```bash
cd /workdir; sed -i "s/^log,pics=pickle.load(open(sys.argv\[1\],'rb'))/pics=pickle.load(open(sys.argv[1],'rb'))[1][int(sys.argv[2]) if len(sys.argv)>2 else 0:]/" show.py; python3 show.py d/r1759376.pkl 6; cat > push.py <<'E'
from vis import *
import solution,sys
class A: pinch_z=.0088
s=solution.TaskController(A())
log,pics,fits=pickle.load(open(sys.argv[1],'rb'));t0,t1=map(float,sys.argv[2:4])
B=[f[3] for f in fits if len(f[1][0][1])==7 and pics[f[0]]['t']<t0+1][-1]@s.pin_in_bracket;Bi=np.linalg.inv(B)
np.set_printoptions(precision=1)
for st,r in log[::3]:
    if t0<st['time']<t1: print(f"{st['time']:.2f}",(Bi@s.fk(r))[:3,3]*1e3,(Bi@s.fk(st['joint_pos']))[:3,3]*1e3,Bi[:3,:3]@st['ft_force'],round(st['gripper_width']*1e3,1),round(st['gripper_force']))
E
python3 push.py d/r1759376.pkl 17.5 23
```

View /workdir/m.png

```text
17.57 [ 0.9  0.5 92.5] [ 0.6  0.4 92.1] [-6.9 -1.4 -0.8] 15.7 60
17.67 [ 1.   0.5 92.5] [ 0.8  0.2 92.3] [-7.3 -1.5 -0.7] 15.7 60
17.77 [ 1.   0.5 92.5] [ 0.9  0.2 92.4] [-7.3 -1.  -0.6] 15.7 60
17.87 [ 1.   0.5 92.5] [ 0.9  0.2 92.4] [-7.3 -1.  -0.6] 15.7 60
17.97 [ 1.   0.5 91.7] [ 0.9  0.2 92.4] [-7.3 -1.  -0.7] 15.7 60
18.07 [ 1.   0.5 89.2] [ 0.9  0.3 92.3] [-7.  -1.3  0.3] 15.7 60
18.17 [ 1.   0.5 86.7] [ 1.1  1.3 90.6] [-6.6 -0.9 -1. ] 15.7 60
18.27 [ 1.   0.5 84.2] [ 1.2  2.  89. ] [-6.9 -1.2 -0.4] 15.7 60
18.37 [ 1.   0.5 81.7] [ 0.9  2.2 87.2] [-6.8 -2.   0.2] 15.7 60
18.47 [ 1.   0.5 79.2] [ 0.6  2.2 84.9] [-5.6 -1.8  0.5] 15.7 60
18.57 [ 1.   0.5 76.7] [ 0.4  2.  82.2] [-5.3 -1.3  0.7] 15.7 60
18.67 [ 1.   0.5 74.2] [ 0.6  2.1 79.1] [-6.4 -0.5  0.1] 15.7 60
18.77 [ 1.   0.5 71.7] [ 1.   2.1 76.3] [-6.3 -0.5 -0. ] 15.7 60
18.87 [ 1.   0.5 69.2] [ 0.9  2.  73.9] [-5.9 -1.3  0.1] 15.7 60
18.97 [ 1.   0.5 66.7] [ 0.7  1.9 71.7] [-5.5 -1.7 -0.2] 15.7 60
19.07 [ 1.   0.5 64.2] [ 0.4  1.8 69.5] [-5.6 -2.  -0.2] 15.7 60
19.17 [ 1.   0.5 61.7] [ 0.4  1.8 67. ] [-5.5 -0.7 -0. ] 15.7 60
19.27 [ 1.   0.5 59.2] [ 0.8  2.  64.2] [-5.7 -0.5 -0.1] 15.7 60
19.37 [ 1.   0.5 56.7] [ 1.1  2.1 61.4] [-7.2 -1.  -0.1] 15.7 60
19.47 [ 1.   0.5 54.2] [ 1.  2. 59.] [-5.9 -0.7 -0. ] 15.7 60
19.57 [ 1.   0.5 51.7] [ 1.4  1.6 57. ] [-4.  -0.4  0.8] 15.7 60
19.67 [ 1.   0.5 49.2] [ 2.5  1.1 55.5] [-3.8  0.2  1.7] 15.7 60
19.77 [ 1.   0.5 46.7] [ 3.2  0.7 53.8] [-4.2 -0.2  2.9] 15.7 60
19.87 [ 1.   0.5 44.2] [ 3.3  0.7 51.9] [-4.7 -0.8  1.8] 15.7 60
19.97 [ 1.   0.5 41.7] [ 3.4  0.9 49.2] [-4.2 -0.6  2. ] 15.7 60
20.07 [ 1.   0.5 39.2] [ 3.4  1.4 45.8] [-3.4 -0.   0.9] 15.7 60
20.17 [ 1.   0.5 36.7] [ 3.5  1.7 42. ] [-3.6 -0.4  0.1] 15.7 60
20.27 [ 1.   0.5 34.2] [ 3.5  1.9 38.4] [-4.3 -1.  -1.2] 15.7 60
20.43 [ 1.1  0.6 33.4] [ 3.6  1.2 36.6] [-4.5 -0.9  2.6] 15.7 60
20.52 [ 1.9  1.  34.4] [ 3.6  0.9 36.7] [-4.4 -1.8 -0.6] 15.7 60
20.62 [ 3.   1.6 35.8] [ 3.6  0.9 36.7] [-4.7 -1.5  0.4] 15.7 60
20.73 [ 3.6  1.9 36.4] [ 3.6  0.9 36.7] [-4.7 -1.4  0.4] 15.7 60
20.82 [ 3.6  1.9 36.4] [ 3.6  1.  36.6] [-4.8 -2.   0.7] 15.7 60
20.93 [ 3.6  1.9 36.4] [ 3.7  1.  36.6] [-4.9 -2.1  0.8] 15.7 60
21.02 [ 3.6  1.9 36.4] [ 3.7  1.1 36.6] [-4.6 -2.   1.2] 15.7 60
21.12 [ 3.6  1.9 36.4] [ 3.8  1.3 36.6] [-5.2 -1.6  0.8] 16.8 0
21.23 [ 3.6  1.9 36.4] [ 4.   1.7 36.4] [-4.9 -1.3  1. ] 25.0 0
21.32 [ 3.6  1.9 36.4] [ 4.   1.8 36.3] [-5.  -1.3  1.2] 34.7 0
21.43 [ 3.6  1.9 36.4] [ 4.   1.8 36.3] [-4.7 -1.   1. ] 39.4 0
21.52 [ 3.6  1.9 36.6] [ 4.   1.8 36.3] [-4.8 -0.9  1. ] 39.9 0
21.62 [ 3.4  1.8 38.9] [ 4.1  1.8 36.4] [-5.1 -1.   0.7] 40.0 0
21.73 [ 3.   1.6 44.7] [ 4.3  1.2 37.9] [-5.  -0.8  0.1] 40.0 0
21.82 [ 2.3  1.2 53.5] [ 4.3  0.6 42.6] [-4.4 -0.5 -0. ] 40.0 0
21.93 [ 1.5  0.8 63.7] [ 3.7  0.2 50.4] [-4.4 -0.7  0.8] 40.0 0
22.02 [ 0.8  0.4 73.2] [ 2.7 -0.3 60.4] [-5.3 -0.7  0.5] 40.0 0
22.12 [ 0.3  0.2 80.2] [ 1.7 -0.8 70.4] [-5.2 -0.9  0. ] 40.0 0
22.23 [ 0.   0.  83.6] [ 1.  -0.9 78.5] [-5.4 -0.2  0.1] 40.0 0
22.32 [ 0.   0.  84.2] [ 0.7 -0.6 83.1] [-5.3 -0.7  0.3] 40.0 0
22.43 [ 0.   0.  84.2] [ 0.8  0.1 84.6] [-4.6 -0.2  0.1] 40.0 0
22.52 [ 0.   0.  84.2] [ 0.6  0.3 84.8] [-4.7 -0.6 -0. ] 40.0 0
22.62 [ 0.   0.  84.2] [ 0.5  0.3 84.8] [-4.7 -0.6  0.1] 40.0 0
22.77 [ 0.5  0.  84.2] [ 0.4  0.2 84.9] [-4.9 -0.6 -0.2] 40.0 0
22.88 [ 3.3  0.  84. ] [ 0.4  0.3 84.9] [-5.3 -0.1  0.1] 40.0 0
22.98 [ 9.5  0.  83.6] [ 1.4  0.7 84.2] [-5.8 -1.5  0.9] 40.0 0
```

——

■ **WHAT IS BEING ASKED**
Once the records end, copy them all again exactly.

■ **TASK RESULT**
```bash
cd /workdir; sed -i "s/^log,pics=pickle.load(open(sys.argv\[1\],'rb'))/pics=pickle.load(open(sys.argv[1],'rb'))[1][int(sys.argv[2]) if len(sys.argv)>2 else 0:]/" show.py; python3 show.py d/r1759376.pkl 6; cat > push.py <<'E'
from vis import *
import solution,sys
class A: pinch_z=.0088
s=solution.TaskController(A())
log,pics,fits=pickle.load(open(sys.argv[1],'rb'));t0,t1=map(float,sys.argv[2:4])
B=[f[3] for f in fits if len(f[1][0][1])==7 and pics[f[0]]['t']<t0+1][-1]@s.pin_in_bracket;Bi=np.linalg.inv(B)
np.set_printoptions(precision=1)
for st,r in log[::3]:
    if t0<st['time']<t1: print(f"{st['time']:.2f}",(Bi@s.fk(r))[:3,3]*1e3,(Bi@s.fk(st['joint_pos']))[:3,3]*1e3,Bi[:3,:3]@st['ft_force'],round(st['gripper_width']*1e3,1),round(st['gripper_force']))
E
python3 push.py d/r1759376.pkl 17.5 23
```

View /workdir/m.png

```text
17.57 [ 0.9  0.5 92.5] [ 0.6  0.4 92.1] [-6.9 -1.4 -0.8] 15.7 60
17.67 [ 1.   0.5 92.5] [ 0.8  0.2 92.3] [-7.3 -1.5 -0.7] 15.7 60
17.77 [ 1.   0.5 92.5] [ 0.9  0.2 92.4] [-7.3 -1.  -0.6] 15.7 60
17.87 [ 1.   0.5 92.5] [ 0.9  0.2 92.4] [-7.3 -1.  -0.6] 15.7 60
17.97 [ 1.   0.5 91.7] [ 0.9  0.2 92.4] [-7.3 -1.  -0.7] 15.7 60
18.07 [ 1.   0.5 89.2] [ 0.9  0.3 92.3] [-7.  -1.3  0.3] 15.7 60
18.17 [ 1.   0.5 86.7] [ 1.1  1.3 90.6] [-6.6 -0.9 -1. ] 15.7 60
18.27 [ 1.   0.5 84.2] [ 1.2  2.  89. ] [-6.9 -1.2 -0.4] 15.7 60
18.37 [ 1.   0.5 81.7] [ 0.9  2.2 87.2] [-6.8 -2.   0.2] 15.7 60
18.47 [ 1.   0.5 79.2] [ 0.6  2.2 84.9] [-5.6 -1.8  0.5] 15.7 60
18.57 [ 1.   0.5 76.7] [ 0.4  2.  82.2] [-5.3 -1.3  0.7] 15.7 60
18.67 [ 1.   0.5 74.2] [ 0.6  2.1 79.1] [-6.4 -0.5  0.1] 15.7 60
18.77 [ 1.   0.5 71.7] [ 1.   2.1 76.3] [-6.3 -0.5 -0. ] 15.7 60
18.87 [ 1.   0.5 69.2] [ 0.9  2.  73.9] [-5.9 -1.3  0.1] 15.7 60
18.97 [ 1.   0.5 66.7] [ 0.7  1.9 71.7] [-5.5 -1.7 -0.2] 15.7 60
19.07 [ 1.   0.5 64.2] [ 0.4  1.8 69.5] [-5.6 -2.  -0.2] 15.7 60
19.17 [ 1.   0.5 61.7] [ 0.4  1.8 67. ] [-5.5 -0.7 -0. ] 15.7 60
19.27 [ 1.   0.5 59.2] [ 0.8  2.  64.2] [-5.7 -0.5 -0.1] 15.7 60
19.37 [ 1.   0.5 56.7] [ 1.1  2.1 61.4] [-7.2 -1.  -0.1] 15.7 60
19.47 [ 1.   0.5 54.2] [ 1.  2. 59.] [-5.9 -0.7 -0. ] 15.7 60
19.57 [ 1.   0.5 51.7] [ 1.4  1.6 57. ] [-4.  -0.4  0.8] 15.7 60
19.67 [ 1.   0.5 49.2] [ 2.5  1.1 55.5] [-3.8  0.2  1.7] 15.7 60
19.77 [ 1.   0.5 46.7] [ 3.2  0.7 53.8] [-4.2 -0.2  2.9] 15.7 60
19.87 [ 1.   0.5 44.2] [ 3.3  0.7 51.9] [-4.7 -0.8  1.8] 15.7 60
19.97 [ 1.   0.5 41.7] [ 3.4  0.9 49.2] [-4.2 -0.6  2. ] 15.7 60
20.07 [ 1.   0.5 39.2] [ 3.4  1.4 45.8] [-3.4 -0.   0.9] 15.7 60
20.17 [ 1.   0.5 36.7] [ 3.5  1.7 42. ] [-3.6 -0.4  0.1] 15.7 60
20.27 [ 1.   0.5 34.2] [ 3.5  1.9 38.4] [-4.3 -1.  -1.2] 15.7 60
20.43 [ 1.1  0.6 33.4] [ 3.6  1.2 36.6] [-4.5 -0.9  2.6] 15.7 60
20.52 [ 1.9  1.  34.4] [ 3.6  0.9 36.7] [-4.4 -1.8 -0.6] 15.7 60
20.62 [ 3.   1.6 35.8] [ 3.6  0.9 36.7] [-4.7 -1.5  0.4] 15.7 60
20.73 [ 3.6  1.9 36.4] [ 3.6  0.9 36.7] [-4.7 -1.4  0.4] 15.7 60
20.82 [ 3.6  1.9 36.4] [ 3.6  1.  36.6] [-4.8 -2.   0.7] 15.7 60
20.93 [ 3.6  1.9 36.4] [ 3.7  1.  36.6] [-4.9 -2.1  0.8] 15.7 60
21.02 [ 3.6  1.9 36.4] [ 3.7  1.1 36.6] [-4.6 -2.   1.2] 15.7 60
21.12 [ 3.6  1.9 36.4] [ 3.8  1.3 36.6] [-5.2 -1.6  0.8] 16.8 0
21.23 [ 3.6  1.9 36.4] [ 4.   1.7 36.4] [-4.9 -1.3  1. ] 25.0 0
21.32 [ 3.6  1.9 36.4] [ 4.   1.8 36.3] [-5.  -1.3  1.2] 34.7 0
21.43 [ 3.6  1.9 36.4] [ 4.   1.8 36.3] [-4.7 -1.   1. ] 39.4 0
21.52 [ 3.6  1.9 36.6] [ 4.   1.8 36.3] [-4.8 -0.9  1. ] 39.9 0
21.62 [ 3.4  1.8 38.9] [ 4.1  1.8 36.4] [-5.1 -1.   0.7] 40.0 0
21.73 [ 3.   1.6 44.7] [ 4.3  1.2 37.9] [-5.  -0.8  0.1] 40.0 0
21.82 [ 2.3  1.2 53.5] [ 4.3  0.6 42.6] [-4.4 -0.5 -0. ] 40.0 0
21.93 [ 1.5  0.8 63.7] [ 3.7  0.2 50.4] [-4.4 -0.7  0.8] 40.0 0
22.02 [ 0.8  0.4 73.2] [ 2.7 -0.3 60.4] [-5.3 -0.7  0.5] 40.0 0
22.12 [ 0.3  0.2 80.2] [ 1.7 -0.8 70.4] [-5.2 -0.9  0. ] 40.0 0
22.23 [ 0.   0.  83.6] [ 1.  -0.9 78.5] [-5.4 -0.2  0.1] 40.0 0
22.32 [ 0.   0.  84.2] [ 0.7 -0.6 83.1] [-5.3 -0.7  0.3] 40.0 0
22.43 [ 0.   0.  84.2] [ 0.8  0.1 84.6] [-4.6 -0.2  0.1] 40.0 0
22.52 [ 0.   0.  84.2] [ 0.6  0.3 84.8] [-4.7 -0.6 -0. ] 40.0 0
22.62 [ 0.   0.  84.2] [ 0.5  0.3 84.8] [-4.7 -0.6  0.1] 40.0 0
22.77 [ 0.5  0.  84.2] [ 0.4  0.2 84.9] [-4.9 -0.6 -0.2] 40.0 0
22.88 [ 3.3  0.  84. ] [ 0.4  0.3 84.9] [-5.3 -0.1  0.1] 40.0 0
22.98 [ 9.5  0.  83.6] [ 1.4  0.7 84.2] [-5.8 -1.5  0.9] 40.0 0
```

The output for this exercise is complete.